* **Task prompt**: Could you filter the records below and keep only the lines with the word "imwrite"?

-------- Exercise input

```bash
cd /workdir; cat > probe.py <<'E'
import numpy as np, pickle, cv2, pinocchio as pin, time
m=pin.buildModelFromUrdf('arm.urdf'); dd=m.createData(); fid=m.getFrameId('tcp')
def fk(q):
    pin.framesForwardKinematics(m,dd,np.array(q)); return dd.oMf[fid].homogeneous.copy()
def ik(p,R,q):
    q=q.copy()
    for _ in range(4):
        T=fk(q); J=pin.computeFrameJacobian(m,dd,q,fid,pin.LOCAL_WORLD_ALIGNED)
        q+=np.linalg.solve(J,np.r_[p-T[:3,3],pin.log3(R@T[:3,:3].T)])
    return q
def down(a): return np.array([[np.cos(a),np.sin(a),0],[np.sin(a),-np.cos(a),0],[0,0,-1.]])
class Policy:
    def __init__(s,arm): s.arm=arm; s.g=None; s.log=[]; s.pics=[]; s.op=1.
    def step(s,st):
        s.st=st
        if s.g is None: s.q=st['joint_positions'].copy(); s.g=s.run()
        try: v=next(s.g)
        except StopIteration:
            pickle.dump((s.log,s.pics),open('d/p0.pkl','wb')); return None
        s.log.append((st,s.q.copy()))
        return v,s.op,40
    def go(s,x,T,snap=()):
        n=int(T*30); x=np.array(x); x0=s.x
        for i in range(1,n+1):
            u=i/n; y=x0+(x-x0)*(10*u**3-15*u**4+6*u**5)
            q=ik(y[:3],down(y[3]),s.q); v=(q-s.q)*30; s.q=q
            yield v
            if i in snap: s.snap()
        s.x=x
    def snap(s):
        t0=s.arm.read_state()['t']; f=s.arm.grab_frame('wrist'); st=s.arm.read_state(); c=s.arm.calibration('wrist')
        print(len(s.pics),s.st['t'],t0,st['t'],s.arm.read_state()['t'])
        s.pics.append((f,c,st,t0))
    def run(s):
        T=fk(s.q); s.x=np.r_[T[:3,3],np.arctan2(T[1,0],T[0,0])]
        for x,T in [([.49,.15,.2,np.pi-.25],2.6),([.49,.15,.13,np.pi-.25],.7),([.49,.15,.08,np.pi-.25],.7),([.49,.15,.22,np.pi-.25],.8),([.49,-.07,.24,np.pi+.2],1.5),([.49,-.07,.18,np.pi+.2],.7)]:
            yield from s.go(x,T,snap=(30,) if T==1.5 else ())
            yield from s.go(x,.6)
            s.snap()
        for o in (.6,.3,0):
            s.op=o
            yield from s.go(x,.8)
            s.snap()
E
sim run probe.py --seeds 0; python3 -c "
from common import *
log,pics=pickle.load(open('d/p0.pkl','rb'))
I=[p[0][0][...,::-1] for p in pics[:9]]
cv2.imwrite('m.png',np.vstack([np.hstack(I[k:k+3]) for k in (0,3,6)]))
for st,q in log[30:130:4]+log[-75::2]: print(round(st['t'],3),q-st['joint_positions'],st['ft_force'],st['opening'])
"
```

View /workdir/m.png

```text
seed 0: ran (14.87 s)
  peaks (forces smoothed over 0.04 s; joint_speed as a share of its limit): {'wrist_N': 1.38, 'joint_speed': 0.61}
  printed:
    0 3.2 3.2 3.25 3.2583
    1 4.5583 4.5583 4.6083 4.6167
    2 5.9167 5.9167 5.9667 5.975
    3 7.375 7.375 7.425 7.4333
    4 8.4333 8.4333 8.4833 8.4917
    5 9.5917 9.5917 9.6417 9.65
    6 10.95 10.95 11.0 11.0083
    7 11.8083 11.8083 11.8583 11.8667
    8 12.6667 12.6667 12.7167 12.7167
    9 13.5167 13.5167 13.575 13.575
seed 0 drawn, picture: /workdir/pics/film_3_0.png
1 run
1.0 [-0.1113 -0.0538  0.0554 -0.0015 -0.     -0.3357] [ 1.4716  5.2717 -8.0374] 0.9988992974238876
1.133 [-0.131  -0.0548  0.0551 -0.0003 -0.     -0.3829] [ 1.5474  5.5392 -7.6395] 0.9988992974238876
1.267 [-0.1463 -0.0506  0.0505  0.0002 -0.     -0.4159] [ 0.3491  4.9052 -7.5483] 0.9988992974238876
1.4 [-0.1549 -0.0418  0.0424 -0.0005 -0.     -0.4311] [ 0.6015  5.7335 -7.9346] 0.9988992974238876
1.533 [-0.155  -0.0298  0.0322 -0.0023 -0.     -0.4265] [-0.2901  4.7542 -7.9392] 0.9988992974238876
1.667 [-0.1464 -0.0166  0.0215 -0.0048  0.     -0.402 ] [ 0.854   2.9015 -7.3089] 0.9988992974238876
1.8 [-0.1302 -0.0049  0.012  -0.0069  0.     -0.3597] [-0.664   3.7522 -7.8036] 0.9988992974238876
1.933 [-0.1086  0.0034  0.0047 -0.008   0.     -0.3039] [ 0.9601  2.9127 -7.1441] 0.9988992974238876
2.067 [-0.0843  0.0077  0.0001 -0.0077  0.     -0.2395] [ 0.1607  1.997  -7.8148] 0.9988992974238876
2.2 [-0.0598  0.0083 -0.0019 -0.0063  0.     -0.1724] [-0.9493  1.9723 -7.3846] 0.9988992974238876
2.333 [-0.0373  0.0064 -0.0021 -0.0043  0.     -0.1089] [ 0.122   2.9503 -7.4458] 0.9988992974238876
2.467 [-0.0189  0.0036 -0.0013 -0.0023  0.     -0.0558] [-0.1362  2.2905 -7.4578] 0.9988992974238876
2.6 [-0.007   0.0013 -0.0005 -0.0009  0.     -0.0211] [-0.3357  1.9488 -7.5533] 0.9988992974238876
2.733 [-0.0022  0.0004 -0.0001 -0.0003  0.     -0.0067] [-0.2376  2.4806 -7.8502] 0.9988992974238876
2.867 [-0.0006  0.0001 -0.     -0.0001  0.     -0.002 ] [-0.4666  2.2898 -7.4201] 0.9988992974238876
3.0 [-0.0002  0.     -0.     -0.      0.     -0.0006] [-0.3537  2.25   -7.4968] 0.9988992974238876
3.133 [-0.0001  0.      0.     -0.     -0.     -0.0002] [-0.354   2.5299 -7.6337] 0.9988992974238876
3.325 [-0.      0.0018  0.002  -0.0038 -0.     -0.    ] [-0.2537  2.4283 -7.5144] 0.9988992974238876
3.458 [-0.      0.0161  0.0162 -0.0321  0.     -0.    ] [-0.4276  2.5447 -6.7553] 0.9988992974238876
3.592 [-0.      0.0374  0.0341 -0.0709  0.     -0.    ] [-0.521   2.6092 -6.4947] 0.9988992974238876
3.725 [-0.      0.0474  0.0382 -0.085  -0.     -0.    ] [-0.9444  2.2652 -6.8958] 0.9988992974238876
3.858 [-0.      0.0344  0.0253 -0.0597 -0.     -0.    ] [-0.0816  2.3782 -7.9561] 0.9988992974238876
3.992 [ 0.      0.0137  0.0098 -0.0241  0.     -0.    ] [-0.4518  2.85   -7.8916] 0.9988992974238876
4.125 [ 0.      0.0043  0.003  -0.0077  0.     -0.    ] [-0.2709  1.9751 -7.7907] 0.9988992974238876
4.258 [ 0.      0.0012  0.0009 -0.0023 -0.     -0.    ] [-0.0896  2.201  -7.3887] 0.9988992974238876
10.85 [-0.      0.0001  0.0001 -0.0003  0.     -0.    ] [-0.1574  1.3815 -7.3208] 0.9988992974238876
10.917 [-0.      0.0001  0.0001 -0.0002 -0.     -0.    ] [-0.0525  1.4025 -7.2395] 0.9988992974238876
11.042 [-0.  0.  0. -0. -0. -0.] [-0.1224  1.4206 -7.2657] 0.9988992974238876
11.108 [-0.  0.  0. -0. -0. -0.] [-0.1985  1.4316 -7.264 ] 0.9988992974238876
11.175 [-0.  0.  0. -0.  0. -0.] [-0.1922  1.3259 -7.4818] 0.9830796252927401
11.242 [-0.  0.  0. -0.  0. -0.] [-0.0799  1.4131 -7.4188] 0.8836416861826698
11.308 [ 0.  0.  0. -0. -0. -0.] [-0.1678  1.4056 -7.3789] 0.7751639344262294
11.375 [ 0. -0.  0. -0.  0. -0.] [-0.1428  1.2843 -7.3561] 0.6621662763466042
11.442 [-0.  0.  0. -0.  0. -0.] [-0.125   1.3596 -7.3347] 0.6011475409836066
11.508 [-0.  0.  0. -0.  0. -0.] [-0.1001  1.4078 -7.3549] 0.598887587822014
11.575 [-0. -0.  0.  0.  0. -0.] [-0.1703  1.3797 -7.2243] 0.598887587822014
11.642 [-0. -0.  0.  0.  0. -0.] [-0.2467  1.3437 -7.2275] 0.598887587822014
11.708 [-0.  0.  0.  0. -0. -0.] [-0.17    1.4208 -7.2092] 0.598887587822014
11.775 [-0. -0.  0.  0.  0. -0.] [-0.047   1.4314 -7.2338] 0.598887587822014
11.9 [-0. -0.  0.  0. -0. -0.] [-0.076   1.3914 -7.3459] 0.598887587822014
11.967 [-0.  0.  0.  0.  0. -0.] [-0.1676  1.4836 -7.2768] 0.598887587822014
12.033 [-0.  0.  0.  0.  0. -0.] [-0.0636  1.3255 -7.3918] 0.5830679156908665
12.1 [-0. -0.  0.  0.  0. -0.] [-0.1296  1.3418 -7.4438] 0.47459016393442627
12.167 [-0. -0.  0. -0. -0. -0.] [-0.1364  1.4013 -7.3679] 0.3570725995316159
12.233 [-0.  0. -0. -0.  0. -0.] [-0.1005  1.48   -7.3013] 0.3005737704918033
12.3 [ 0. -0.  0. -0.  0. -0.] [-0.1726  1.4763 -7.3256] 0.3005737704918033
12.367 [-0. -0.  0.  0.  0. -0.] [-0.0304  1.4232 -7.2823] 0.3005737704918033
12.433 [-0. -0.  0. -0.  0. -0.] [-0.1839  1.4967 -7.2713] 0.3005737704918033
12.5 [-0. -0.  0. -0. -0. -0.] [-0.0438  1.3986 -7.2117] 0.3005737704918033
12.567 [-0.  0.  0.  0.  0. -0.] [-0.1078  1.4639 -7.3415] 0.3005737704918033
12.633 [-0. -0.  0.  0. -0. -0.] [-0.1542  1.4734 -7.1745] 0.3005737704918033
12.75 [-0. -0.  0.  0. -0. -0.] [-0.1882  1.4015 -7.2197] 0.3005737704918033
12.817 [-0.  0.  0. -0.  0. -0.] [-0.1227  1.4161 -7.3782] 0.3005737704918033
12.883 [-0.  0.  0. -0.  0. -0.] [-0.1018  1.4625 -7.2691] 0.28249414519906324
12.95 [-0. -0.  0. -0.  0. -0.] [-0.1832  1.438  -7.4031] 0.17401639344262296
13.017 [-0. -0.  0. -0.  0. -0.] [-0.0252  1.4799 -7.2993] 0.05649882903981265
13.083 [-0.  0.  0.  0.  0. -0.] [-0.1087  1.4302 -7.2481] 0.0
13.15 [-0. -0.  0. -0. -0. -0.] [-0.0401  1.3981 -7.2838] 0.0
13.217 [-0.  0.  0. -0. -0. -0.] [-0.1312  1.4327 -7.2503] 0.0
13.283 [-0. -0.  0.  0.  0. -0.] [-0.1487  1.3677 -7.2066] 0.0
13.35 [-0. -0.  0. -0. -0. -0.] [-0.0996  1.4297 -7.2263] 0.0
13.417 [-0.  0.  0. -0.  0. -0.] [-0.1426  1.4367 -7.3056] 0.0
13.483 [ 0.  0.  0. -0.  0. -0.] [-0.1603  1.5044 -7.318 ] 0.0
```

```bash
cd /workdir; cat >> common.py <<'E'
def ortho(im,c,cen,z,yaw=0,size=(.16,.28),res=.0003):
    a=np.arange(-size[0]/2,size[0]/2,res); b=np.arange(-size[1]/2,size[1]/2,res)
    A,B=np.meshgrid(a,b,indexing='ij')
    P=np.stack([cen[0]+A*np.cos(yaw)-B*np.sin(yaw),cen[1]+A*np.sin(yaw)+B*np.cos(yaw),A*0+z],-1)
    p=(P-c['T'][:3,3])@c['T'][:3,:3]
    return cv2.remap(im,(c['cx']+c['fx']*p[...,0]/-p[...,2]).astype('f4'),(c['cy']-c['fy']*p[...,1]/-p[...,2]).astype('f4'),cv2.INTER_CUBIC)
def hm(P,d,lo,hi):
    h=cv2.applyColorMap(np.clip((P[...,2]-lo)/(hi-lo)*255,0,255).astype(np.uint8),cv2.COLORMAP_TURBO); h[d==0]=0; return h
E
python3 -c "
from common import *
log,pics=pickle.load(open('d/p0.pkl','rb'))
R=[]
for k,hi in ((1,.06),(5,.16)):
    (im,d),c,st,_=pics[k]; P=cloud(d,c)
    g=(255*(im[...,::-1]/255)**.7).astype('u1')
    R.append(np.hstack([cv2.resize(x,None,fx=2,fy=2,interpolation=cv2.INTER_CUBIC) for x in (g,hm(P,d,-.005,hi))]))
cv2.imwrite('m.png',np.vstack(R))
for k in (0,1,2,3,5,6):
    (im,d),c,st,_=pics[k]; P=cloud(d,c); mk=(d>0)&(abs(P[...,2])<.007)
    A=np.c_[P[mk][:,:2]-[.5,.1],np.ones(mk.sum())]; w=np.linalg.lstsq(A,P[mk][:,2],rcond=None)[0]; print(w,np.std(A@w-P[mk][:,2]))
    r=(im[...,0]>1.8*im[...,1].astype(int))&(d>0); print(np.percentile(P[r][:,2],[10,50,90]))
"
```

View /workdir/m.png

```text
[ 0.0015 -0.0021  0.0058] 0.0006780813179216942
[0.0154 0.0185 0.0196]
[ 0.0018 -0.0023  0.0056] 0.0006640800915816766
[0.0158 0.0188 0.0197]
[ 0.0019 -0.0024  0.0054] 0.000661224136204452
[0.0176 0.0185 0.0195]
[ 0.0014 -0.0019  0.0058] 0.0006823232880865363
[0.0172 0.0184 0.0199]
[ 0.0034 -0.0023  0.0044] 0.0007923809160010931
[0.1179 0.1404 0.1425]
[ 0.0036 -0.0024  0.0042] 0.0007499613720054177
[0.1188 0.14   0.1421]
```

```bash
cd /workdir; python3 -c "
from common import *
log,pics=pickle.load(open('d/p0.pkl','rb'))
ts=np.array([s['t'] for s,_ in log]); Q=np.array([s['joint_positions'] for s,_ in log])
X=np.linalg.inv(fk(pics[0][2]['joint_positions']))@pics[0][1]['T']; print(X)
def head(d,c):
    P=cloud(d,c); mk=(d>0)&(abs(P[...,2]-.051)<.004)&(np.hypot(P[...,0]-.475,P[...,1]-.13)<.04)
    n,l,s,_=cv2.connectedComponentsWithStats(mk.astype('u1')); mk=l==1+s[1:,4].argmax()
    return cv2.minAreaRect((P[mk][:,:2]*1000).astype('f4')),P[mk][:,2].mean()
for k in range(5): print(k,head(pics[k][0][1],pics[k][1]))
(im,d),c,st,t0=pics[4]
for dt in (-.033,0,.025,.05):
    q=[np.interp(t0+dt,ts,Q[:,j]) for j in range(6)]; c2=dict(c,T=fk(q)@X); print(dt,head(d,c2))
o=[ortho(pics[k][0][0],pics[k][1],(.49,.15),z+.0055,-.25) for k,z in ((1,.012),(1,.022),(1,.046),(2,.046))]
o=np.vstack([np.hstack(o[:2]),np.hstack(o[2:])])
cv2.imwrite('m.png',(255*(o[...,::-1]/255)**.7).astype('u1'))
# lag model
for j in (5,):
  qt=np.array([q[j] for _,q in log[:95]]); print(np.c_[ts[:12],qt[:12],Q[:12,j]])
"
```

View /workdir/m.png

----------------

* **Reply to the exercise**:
cv2.imwrite('m.png',np.vstack([np.hstack(I[k:k+3]) for k in (0,3,6)]))
cv2.imwrite('m.png',np.vstack(R))
cv2.imwrite('m.png',(255*(o[...,::-1]/255)**.7).astype('u1'))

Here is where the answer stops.